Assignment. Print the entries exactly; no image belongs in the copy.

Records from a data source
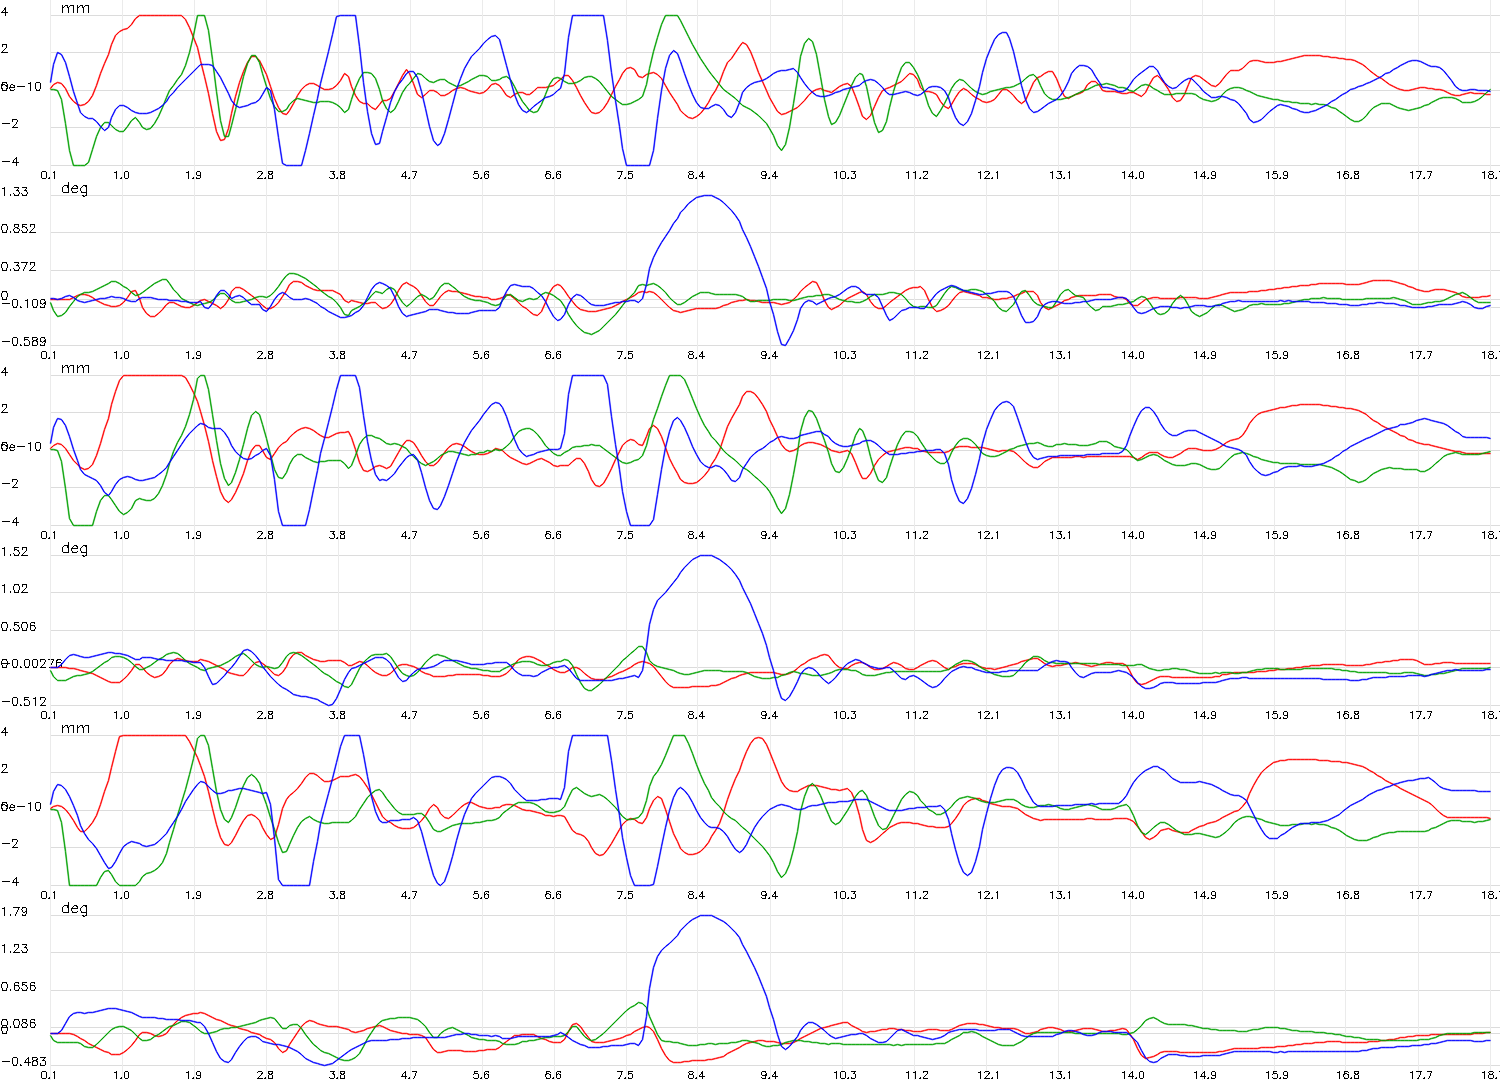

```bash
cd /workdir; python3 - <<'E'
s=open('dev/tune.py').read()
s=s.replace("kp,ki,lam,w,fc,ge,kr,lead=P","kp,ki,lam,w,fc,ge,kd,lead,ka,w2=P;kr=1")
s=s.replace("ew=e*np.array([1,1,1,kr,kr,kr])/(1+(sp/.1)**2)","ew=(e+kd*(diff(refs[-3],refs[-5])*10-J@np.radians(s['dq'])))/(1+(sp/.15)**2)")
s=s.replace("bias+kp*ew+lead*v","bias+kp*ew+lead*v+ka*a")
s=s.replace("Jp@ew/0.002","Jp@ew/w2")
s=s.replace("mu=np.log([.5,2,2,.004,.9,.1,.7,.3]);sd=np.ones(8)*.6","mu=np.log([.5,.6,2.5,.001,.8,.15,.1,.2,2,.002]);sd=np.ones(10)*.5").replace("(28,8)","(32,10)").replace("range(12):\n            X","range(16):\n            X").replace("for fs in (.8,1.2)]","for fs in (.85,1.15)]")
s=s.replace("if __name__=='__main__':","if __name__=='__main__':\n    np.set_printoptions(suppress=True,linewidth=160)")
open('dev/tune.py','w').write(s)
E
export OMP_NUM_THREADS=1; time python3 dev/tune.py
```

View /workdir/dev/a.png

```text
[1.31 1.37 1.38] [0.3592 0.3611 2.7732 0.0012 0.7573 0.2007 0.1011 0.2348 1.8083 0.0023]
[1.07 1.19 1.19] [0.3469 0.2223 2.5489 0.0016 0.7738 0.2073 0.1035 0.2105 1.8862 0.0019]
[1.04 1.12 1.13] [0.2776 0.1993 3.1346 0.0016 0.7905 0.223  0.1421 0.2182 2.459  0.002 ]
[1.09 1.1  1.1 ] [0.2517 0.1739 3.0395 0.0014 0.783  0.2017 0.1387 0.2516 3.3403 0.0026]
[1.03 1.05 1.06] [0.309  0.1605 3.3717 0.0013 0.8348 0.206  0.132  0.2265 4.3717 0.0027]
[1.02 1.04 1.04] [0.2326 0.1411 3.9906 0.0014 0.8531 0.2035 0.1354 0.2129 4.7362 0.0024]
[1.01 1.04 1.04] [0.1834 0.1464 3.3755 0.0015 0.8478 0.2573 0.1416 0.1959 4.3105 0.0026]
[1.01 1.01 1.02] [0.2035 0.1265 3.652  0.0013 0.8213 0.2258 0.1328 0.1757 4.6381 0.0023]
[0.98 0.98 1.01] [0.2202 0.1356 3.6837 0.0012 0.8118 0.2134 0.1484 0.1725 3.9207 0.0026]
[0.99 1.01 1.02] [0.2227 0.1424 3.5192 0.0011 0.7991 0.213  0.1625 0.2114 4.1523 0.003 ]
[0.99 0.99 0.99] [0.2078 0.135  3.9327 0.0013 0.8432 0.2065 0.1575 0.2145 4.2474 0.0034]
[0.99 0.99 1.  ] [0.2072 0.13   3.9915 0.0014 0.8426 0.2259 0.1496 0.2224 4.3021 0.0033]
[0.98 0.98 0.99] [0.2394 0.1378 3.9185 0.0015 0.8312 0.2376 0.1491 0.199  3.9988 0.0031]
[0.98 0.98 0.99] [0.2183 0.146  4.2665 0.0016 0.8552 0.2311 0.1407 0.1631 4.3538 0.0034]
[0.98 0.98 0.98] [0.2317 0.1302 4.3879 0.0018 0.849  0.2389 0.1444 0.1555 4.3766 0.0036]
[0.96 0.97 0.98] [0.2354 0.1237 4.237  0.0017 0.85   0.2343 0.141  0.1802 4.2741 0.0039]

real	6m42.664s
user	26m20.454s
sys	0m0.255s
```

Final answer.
```bash
cd /workdir; python3 - <<'E'
s=open('dev/tune.py').read()
s=s.replace("kp,ki,lam,w,fc,ge,kr,lead=P","kp,ki,lam,w,fc,ge,kd,lead,ka,w2=P;kr=1")
s=s.replace("ew=e*np.array([1,1,1,kr,kr,kr])/(1+(sp/.1)**2)","ew=(e+kd*(diff(refs[-3],refs[-5])*10-J@np.radians(s['dq'])))/(1+(sp/.15)**2)")
s=s.replace("bias+kp*ew+lead*v","bias+kp*ew+lead*v+ka*a")
s=s.replace("Jp@ew/0.002","Jp@ew/w2")
s=s.replace("mu=np.log([.5,2,2,.004,.9,.1,.7,.3]);sd=np.ones(8)*.6","mu=np.log([.5,.6,2.5,.001,.8,.15,.1,.2,2,.002]);sd=np.ones(10)*.5").replace("(28,8)","(32,10)").replace("range(12):\n            X","range(16):\n            X").replace("for fs in (.8,1.2)]","for fs in (.85,1.15)]")
s=s.replace("if __name__=='__main__':","if __name__=='__main__':\n    np.set_printoptions(suppress=True,linewidth=160)")
open('dev/tune.py','w').write(s)
E
export OMP_NUM_THREADS=1; time python3 dev/tune.py
```

View /workdir/dev/a.png

```text
[1.31 1.37 1.38] [0.3592 0.3611 2.7732 0.0012 0.7573 0.2007 0.1011 0.2348 1.8083 0.0023]
[1.07 1.19 1.19] [0.3469 0.2223 2.5489 0.0016 0.7738 0.2073 0.1035 0.2105 1.8862 0.0019]
[1.04 1.12 1.13] [0.2776 0.1993 3.1346 0.0016 0.7905 0.223  0.1421 0.2182 2.459  0.002 ]
[1.09 1.1  1.1 ] [0.2517 0.1739 3.0395 0.0014 0.783  0.2017 0.1387 0.2516 3.3403 0.0026]
[1.03 1.05 1.06] [0.309  0.1605 3.3717 0.0013 0.8348 0.206  0.132  0.2265 4.3717 0.0027]
[1.02 1.04 1.04] [0.2326 0.1411 3.9906 0.0014 0.8531 0.2035 0.1354 0.2129 4.7362 0.0024]
[1.01 1.04 1.04] [0.1834 0.1464 3.3755 0.0015 0.8478 0.2573 0.1416 0.1959 4.3105 0.0026]
[1.01 1.01 1.02] [0.2035 0.1265 3.652  0.0013 0.8213 0.2258 0.1328 0.1757 4.6381 0.0023]
[0.98 0.98 1.01] [0.2202 0.1356 3.6837 0.0012 0.8118 0.2134 0.1484 0.1725 3.9207 0.0026]
[0.99 1.01 1.02] [0.2227 0.1424 3.5192 0.0011 0.7991 0.213  0.1625 0.2114 4.1523 0.003 ]
[0.99 0.99 0.99] [0.2078 0.135  3.9327 0.0013 0.8432 0.2065 0.1575 0.2145 4.2474 0.0034]
[0.99 0.99 1.  ] [0.2072 0.13   3.9915 0.0014 0.8426 0.2259 0.1496 0.2224 4.3021 0.0033]
[0.98 0.98 0.99] [0.2394 0.1378 3.9185 0.0015 0.8312 0.2376 0.1491 0.199  3.9988 0.0031]
[0.98 0.98 0.99] [0.2183 0.146  4.2665 0.0016 0.8552 0.2311 0.1407 0.1631 4.3538 0.0034]
[0.98 0.98 0.98] [0.2317 0.1302 4.3879 0.0018 0.849  0.2389 0.1444 0.1555 4.3766 0.0036]
[0.96 0.97 0.98] [0.2354 0.1237 4.237  0.0017 0.85   0.2343 0.141  0.1802 4.2741 0.0039]

real	6m42.664s
user	26m20.454s
sys	0m0.255s
```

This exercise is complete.